I suppose I can see their point. Much of this film is irritating, and its the kind of irritating that either you laugh at or that you go see a doctor about. If you don’t know what American Movie is, well, its a movie about this guy who wants to make this movie called Northwestern, only for some reason he feels he needs to make this short film called Coven (that’s pronounced “koh-ven” so that it doesn’t sound like “oven”). Northwestern is supposed to be the excellent drama type film, while Coven is a horror flick.

These guys, they are stupid, and their lives are stupid, but only in an “Hi, I’m an average American” type way. Its not that they are actually mentally deficient, but its like that friend of yours who insists that he’s good at basketball despite losing every game he’s played, of which no one you know has actually witnessed so you can’t be sure he’s ever even played at all.

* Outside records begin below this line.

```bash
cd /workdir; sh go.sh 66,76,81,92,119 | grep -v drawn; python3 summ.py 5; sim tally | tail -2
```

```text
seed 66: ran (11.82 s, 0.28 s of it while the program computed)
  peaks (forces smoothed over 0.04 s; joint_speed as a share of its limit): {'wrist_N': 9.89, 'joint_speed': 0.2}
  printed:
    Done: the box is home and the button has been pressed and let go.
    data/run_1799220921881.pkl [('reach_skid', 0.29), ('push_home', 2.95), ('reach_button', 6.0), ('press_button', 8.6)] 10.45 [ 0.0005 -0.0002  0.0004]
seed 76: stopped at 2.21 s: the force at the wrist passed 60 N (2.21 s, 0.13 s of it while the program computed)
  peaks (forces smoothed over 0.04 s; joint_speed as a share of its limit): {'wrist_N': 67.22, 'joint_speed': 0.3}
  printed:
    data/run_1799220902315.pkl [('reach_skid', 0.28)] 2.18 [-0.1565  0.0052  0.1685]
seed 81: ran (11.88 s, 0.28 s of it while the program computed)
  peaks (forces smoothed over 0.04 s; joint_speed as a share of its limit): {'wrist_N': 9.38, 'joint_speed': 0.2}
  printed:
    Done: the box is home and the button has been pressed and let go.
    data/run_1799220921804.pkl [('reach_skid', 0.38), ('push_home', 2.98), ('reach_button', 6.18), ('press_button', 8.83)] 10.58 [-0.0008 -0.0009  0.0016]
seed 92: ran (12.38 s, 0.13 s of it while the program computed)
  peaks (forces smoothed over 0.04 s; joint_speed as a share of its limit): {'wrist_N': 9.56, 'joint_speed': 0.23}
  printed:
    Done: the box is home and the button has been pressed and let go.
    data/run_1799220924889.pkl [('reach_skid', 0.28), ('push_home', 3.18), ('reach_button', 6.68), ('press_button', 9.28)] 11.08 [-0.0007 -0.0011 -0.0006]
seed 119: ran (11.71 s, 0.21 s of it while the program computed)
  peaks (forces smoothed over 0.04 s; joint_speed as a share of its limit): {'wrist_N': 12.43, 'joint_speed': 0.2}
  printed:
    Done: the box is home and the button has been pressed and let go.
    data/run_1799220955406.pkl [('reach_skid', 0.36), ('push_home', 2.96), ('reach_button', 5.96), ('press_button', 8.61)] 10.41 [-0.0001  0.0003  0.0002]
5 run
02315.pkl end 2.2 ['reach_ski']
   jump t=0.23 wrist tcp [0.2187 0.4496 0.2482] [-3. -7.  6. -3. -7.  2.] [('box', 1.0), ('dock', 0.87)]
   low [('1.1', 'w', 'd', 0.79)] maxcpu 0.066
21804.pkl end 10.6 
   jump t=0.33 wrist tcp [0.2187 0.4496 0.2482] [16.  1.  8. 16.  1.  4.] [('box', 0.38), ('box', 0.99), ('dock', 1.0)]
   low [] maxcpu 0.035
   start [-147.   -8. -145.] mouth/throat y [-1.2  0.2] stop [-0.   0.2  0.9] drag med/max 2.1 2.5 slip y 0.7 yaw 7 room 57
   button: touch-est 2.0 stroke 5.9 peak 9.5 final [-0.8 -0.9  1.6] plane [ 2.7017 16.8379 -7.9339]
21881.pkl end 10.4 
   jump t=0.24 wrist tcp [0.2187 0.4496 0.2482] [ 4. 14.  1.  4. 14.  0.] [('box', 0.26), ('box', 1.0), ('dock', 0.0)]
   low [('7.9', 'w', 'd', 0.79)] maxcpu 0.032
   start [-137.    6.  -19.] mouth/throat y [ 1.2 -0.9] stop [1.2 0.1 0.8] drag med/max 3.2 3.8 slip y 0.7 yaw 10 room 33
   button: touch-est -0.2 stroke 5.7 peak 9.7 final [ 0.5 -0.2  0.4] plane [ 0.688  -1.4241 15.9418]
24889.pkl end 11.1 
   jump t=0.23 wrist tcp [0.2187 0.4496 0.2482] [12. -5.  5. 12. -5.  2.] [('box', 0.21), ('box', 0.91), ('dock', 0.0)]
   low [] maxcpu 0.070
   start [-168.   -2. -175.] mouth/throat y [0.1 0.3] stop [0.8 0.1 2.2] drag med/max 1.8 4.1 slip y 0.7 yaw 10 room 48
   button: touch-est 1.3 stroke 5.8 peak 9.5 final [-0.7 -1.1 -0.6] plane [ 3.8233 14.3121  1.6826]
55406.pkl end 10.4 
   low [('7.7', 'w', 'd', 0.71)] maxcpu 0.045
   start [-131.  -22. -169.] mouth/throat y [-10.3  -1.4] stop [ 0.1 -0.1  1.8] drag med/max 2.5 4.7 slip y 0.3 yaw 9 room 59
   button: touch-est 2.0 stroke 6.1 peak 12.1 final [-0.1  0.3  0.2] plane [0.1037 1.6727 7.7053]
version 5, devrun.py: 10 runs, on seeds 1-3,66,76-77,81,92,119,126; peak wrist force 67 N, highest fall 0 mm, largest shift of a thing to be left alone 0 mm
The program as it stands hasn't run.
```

The best thing about this movie is the feeling that if I had the money he had access to, I’m sure I could make a better movie than Coven… or even American Movie. Unless you are interested in the painful telling of not quite making it, I’d suggest you pass on this one.

Fever Pitch

Ever since I saw ‘Stuck On You’ I’ve been wary of anything with the Farrelly brothers names attached. But then I think of movies like ‘Outside Providence’ and I always give them another chance. From a source that is so hit-or-miss with very little middle ground, I was extremely surprised with ‘Fever Pitch’.

The basic story is… a guy, who is a math teacher, meets a girl, who is some sort of business accountant executive or something, and they hit it off. All winter long they have what is the beginning of a great romance, and then he reveals his deep dark secret… He’s a Boston Red Sox fan. And when I say fan, I mean he’s got season tickets and he hasn’t missed a game in 11 years, I mean he’s got Red Sox stuff all over his apartment… He’s not just a fan… he’s a fanatic. He goes to spring training instead of going to meet her parents, and so on…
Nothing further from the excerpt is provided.